Although not as commonly used for their original purpose, tricyclic antidepressants (TCAs) remain in use for the treatment of depression and other conditions.
TCA overdose produces sedation, unconsciousness, and seizures. Tachycardias, including wide complex tachycardias, and hypotension are common.
Patients who have overdosed on TCAs can deteriorate rapidly. Urgent conveyance with appropriate preparation should be undertaken.
As with most poisonings or overdoses, care for TCA toxicity is primarily supportive. Protect the airway, provide supplemental oxygen, maintain effective ventilation, and support blood pressure as necessary.

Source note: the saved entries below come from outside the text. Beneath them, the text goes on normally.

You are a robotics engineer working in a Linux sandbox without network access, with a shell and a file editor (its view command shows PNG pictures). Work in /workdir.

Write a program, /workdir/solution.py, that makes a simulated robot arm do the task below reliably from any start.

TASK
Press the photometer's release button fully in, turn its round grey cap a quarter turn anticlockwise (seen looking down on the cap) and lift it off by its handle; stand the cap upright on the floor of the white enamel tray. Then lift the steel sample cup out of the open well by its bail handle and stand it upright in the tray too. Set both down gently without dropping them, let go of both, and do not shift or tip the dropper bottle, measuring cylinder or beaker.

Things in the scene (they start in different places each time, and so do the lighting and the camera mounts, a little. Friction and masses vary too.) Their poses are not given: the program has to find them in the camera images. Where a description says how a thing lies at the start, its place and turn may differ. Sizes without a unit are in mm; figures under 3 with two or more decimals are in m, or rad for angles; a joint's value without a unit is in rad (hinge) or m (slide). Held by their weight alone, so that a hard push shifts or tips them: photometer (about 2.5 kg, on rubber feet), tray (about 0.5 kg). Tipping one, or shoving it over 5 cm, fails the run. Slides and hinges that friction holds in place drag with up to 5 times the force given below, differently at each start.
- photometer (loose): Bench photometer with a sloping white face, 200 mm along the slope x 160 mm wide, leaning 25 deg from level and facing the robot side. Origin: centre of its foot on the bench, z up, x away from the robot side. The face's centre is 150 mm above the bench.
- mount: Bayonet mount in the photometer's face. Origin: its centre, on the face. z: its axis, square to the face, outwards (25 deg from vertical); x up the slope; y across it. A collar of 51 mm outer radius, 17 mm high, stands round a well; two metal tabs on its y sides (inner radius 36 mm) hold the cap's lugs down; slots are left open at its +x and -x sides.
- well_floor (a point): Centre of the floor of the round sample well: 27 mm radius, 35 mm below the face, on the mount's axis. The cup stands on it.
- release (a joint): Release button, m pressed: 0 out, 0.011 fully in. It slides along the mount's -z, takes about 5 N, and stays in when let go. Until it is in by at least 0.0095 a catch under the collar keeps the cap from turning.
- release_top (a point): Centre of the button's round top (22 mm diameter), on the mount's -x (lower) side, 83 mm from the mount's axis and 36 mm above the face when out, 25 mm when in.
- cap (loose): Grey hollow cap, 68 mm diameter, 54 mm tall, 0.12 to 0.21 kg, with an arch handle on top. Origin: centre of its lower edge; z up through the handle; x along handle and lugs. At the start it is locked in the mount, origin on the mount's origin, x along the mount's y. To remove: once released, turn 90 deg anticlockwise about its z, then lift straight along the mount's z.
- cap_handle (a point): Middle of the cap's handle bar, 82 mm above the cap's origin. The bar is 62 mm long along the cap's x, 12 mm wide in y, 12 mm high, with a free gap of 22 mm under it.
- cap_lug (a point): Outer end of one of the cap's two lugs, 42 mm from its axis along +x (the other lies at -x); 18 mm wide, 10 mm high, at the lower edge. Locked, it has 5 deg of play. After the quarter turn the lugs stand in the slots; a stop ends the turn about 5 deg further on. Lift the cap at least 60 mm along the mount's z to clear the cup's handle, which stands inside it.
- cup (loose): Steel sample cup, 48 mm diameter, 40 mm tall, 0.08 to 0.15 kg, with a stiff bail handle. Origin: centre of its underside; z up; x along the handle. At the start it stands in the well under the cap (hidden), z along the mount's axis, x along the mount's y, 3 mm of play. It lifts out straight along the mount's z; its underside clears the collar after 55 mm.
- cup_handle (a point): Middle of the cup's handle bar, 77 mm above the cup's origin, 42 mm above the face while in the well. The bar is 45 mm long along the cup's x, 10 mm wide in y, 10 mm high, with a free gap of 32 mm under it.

ECG monitoring can be helpful in identifying cardiac rhythm disturbances common to TCA overdose. Consider ACP intercept where available.
Consider the possibility of co-ingestion of other medications or substances. Care more generally for the patient than for any particular poison.
TCA overdoses carry several important clinical consequences; the most significant is the blockade of fast sodium ion channels in the heart.
The clinical course of a TCA poisoning is unpredictable due to complexities with uptake from the gastrointestinal tract, bioavailability, and drug metabolism. Patients may initially appear well, but deteriorate rapidly and without warning.
Signs of TCA poisoning typically include sedation, but may also feature confusion, delirium, and hallucinations. Anticholinergic effects, such as hyperthermia, flushing, and dilated pupils are common. Hypotension is the most ominous finding; the majority of patients who die from TCA overdose do so as a result of refractory, uncorrectable hypotension.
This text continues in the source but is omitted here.